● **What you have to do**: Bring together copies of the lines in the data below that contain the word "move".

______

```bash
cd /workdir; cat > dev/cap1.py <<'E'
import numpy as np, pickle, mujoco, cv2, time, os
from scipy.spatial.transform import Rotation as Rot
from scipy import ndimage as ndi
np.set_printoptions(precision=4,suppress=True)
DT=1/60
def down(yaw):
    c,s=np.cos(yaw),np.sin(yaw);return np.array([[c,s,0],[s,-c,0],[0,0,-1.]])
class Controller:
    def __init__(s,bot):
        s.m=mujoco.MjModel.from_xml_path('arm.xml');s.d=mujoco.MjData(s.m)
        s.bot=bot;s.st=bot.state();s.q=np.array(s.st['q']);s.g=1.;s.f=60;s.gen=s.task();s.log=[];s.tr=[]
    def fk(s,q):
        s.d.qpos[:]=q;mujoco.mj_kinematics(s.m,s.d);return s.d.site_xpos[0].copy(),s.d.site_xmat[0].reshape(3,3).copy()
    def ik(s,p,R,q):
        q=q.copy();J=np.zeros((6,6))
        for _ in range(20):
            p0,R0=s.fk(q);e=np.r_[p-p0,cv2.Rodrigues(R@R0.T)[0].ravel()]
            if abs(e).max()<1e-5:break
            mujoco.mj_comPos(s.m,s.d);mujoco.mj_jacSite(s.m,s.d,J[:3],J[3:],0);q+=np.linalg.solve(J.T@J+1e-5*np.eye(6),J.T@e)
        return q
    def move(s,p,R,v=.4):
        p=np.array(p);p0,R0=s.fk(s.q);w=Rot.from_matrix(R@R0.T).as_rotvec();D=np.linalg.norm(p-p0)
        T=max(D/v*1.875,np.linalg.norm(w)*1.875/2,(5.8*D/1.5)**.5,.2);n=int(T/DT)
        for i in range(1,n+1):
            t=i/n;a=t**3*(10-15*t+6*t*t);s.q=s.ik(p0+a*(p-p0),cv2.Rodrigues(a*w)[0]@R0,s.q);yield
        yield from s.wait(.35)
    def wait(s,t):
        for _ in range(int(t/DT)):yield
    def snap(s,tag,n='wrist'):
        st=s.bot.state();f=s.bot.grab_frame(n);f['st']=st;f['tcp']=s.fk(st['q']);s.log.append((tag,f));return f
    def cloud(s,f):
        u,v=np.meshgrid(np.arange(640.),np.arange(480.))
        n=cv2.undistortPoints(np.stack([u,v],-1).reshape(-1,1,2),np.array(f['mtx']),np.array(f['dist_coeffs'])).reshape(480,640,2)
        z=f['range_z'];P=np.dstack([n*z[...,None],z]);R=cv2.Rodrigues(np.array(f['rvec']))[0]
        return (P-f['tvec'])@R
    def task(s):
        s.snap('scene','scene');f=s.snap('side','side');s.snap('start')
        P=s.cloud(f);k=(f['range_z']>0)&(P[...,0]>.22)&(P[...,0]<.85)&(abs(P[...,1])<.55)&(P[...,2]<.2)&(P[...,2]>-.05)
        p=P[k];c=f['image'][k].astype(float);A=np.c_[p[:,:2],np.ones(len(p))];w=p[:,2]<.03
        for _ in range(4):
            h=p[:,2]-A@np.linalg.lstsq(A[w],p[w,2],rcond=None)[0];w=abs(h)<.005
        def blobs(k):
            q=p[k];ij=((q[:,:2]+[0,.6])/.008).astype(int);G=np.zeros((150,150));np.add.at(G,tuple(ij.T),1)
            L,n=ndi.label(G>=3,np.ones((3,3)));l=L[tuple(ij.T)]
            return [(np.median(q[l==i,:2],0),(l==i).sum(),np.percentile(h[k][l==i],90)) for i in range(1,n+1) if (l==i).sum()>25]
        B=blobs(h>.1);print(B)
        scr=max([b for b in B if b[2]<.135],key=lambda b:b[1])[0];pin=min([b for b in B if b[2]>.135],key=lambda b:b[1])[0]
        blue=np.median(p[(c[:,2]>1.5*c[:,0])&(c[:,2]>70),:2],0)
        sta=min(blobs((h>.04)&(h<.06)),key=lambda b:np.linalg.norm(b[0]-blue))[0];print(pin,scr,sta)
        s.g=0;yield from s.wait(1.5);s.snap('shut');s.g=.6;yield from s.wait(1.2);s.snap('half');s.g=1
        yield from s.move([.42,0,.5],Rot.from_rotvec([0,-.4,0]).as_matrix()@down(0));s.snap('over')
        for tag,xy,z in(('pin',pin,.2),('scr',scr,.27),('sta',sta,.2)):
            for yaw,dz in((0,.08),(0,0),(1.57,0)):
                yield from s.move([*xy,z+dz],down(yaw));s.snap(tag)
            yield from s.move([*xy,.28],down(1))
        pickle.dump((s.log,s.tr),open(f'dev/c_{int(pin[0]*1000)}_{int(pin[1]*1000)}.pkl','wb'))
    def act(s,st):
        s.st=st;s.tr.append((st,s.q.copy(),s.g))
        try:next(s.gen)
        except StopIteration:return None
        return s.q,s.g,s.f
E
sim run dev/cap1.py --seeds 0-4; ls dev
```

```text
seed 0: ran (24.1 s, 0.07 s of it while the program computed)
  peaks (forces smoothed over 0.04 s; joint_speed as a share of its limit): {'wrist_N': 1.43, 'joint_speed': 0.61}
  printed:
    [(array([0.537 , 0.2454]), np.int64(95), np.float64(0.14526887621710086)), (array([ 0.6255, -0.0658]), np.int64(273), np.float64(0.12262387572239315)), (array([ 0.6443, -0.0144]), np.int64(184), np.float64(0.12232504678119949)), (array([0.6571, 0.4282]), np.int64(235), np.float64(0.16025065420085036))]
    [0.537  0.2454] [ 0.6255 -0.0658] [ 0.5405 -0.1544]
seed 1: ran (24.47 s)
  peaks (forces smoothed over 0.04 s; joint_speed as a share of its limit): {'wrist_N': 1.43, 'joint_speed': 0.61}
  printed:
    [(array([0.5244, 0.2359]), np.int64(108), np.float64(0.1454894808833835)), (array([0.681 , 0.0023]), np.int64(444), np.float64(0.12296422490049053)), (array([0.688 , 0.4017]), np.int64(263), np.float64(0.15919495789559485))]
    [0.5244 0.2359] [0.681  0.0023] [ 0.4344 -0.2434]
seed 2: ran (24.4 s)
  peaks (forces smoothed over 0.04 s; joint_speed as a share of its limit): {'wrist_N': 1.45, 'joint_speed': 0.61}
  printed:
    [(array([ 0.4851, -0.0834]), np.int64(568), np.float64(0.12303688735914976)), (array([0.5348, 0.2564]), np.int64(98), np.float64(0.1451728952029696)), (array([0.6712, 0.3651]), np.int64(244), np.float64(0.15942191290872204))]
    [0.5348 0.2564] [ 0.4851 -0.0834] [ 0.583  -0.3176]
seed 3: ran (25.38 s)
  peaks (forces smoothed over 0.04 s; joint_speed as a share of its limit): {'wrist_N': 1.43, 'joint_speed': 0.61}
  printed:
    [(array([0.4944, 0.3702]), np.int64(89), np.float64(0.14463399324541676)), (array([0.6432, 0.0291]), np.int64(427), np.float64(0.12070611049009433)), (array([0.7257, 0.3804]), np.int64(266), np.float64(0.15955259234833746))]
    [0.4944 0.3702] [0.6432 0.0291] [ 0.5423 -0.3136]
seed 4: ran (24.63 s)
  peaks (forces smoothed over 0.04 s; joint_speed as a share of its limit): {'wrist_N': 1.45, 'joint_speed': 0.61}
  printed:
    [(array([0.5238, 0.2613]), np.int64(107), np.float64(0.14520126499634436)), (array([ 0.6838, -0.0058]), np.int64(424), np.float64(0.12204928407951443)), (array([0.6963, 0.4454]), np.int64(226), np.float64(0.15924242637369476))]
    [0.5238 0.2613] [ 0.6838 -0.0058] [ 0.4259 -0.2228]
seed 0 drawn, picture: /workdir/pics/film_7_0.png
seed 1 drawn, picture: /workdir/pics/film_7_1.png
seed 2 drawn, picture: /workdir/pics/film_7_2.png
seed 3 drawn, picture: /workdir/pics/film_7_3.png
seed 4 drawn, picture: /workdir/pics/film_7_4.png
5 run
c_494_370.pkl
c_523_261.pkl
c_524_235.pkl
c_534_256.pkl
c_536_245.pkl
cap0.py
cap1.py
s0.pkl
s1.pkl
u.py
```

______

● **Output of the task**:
    def move(s,p,R,v=.4):
        yield from s.move([.42,0,.5],Rot.from_rotvec([0,-.4,0]).as_matrix()@down(0));s.snap('over')
                yield from s.move([*xy,z+dz],down(yaw));s.snap(tag)
            yield from s.move([*xy,.28],down(1))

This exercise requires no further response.